Alhasil mereka tetap tidak menyetujui hubungan ini. Berbagai cara mereka
lakukan untuk meyakinkanku bahwa jalan yang ku ambil bersama Ikhwan adalah
sebuah kekeliruan, nampaknya seperti terhipnotis oleh segala kelebihan Ikhwan
dari segi agama, intelektual dan social, mati-matian aku membela Sang Ikhwan di
depan keluargaku sendiri. Jelas mereka jadi sangat memusuhiku, gelar sebagai
“Anak Pembangkang” juga telah dinobatkannya padaku. Sedih rasanya melihat
perlakuan keluarga sendiri terhadapku hingga aku putuskan untuk menceritakan
hal ini kepada Sang Ikhwan. Aku jelaskan kepada dia apa yang selama ini terjadi
antara aku dan keluarga. Sang Ikhwan mencoba menjadi pendengar yang baik bagi
hatiku dan menenangkan aku yang dilanda isak tangis kala itu. Entah apa yang
telah dia rasuki ke dalam fikiranku, segala dan apa yang dia katakan nampaknya
tak sedikitpun aku elakkan, selalu aku percaya apa-apa yang dia katakan dan
yang diceritakannya kepadaku. Apa yang dia katakan selalu aku anggap benar,
sehingga aku relakan memperjuangkan Sang Ikhwan di hadapan keluarga.
Suatu
saat kedua orang tuaku memintaku agar Sang Ikhwan menemui mereka, menjelaskan
apa yang terjadi antara aku dan Sang Ikhwan. “Jika Dia memang serius kepadamu, Bawalah Ikhwan tersebut menghadap
Ayah dan Ibu” begitu kata mereka. Tak banyak kata, aku menyampaikan pesan
Ibu dan Ayah kepada Ikhwan. Tanpa ambil pusing Sang Ikhwan mengiyakan undangan
kedua orang tuaku dan berjanji akan menemui mereka. Aku sedikit tenang. Alhamdulillah, semoga petemuan nanti akan
membuka pintu hati keluargaku yang selama ini tertutup untuk kehadiran Sang
Ikhwan, demikian hatiku berkata.
Hari
berganti hari, janji hanya sekedar janji. Janjinya untuk menemui keluargaku
selalu diundur-undur dengan alasan masih banyak pekerjaan yang harus dia urus
dan selesaikan, sementara keluarga sudah berkali-kali menagih janji kepadaku.

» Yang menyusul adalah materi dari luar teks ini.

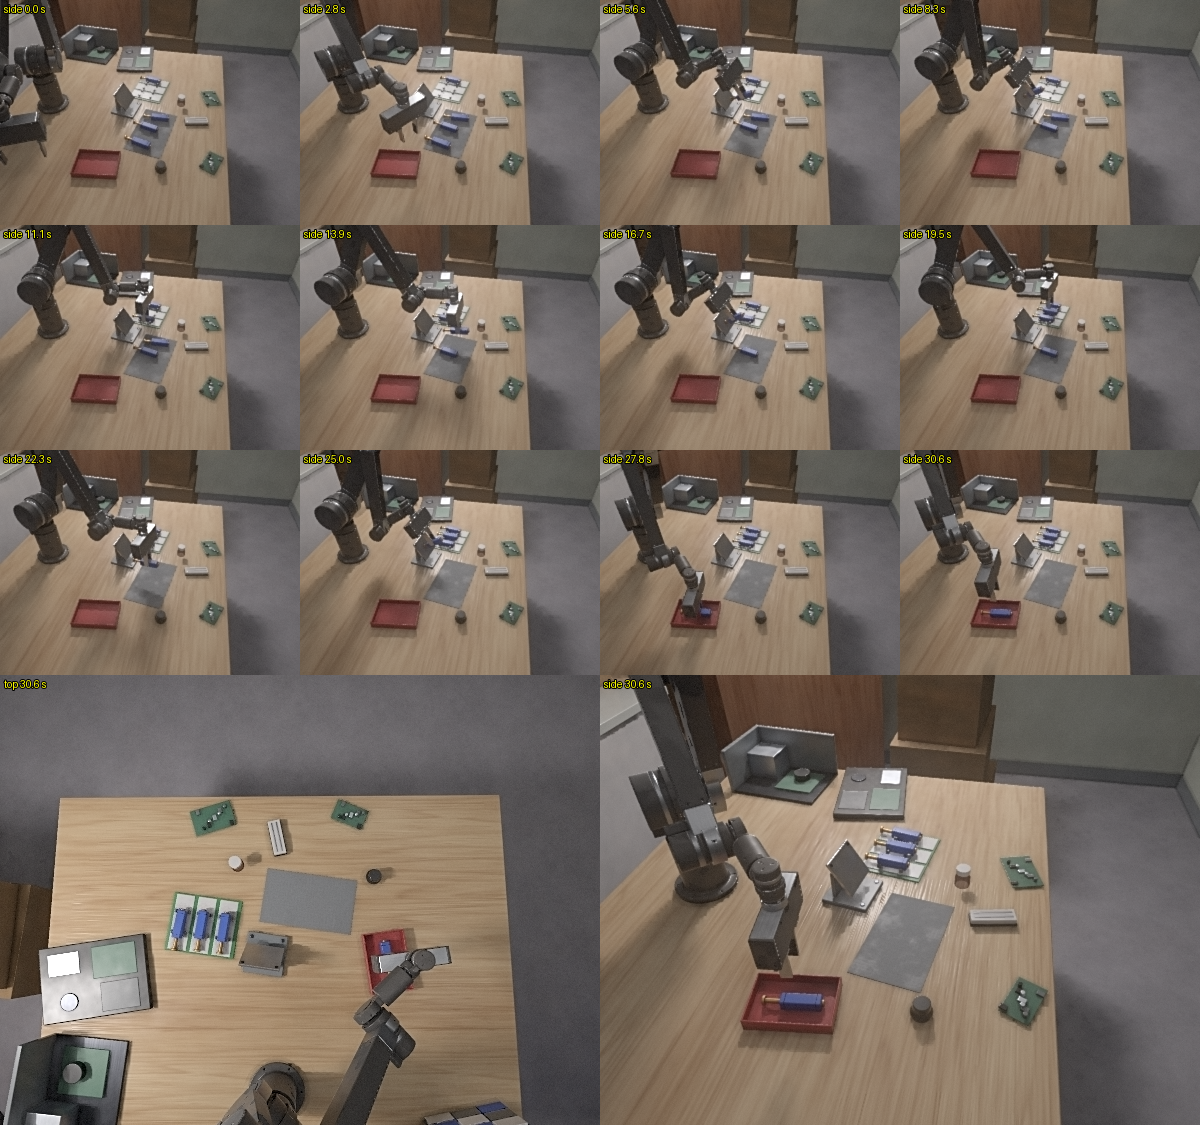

Aku bingung sendiri bagaimana menghadapi kondisi emergency ini. Suatu saat, ketika aku tengah menjalani aktivitas
pekerjaanku sebagai tenaga kesehatan di lembaga tempat aku bekerja, seorang
laki-laki dengan atasan berlapis jaket hitam dan celana hitam mendatangiku,
awalnya aku kira hanya passient biasa atau pelanggan yang ingin membeli obat,
namun laki-laki itu melontarkan banyak pertanyaan seputar kesehatan kepadaku,
ku jawab seperlunya dan tidak ingin banyak bicara. Pembicaraan selesai,
laki-laki itu menyodorkan sebuah kitab bahasa Arab kepadaku, dan menjelaskan
bahwa dia adalah seseorang yang diberikan kepercayaan dari Ikhwan untuk menyampaikan
amanat berupa kitab bahasa Arab tersebut kepadaku. Dengan rasa terkejut dan keheranan
hatiku bertanya-tanya “mengapa Ikhwan
tersebut menyuruh laki-laki itu yang mengantarkan kitab ini ?”. Tanpa ambil
pusing aku menerima kitab itu, dan laki-laki itupun segera pergi. Sampai di
rumah, aku menceritakan kejadian tadi kepada keluarga, keluargaku terkejut dan
berfikir sama dengan apa yang ku fikirkan, mengapa
tak Ikhwannya langsung yang mengantarkan kitab itu kepadaku.
Beberapa
hari setelah kejadian berlangsung, Sang Ikhwan mengirimkanku sebuah pesan
singkat, segera ku buka inbox yang masuk di telepon selularku. “Aku dalam perjalanan menuju rumahmu, Malam
ini aku akan datang memenuhi undangan orang tuamu ”. Aku terdiam membaca
pesan singkat ini, tak ada yang bisa menggambarkan perasaanku saat itu dan
tanpa berfikir panjang aku kabarkan berita ini kepada orang tuaku. Aku hanya
berharap pertemuan orang tuaku dan dia nanti akan membuka hati keluarga untuk
kehadiran Ikhwan serta keberlangsungan hubungan ini, walaupun pertemuan ini
telah ditunda-tunda sepihak selama beberapa bulan oleh Si Ikhwan. Tak lama
seorang laki-laki berkostumkan kemeja kotak-kotak berlapiskan jaket hitam,
bersarung hijau, mengenakan peci, ransel yang menggantung dipunggungnya dan
sebuah buku yang selalu menempel ditangannya kemanapun dia pergi yang merupakan
ciri khas laki-laki tersebut tengah bertamu ke rumahku. Salah satu keluarga
mempersilahkannya duduk dan menunggu. Aku yang masih di dalam rumah mencoba
melihat di balik jendela kamarku dan memastikan siapa orang yang tengah bertamu
itu. Ku intip sedikit dan… Huuzsshhh, “bukankah
yang seharusnya menemuiku adalah Ikhwan yang selama ini tergambar di fikiranku,
tapi kenapa laki-laki ini lagi yang datang menemuiku,? “ laki-laki yang
tempo lalu mengatarkan sebuah kitab titipan Ikhwan kepadaku. Aku memanggil ayah
dan menginterupsikan untuk menemui laki-laki itu. Ayah segera menemuinya
sementara aku lebih memilih untuk mendengarkan pembicaraan mereka dari dalam.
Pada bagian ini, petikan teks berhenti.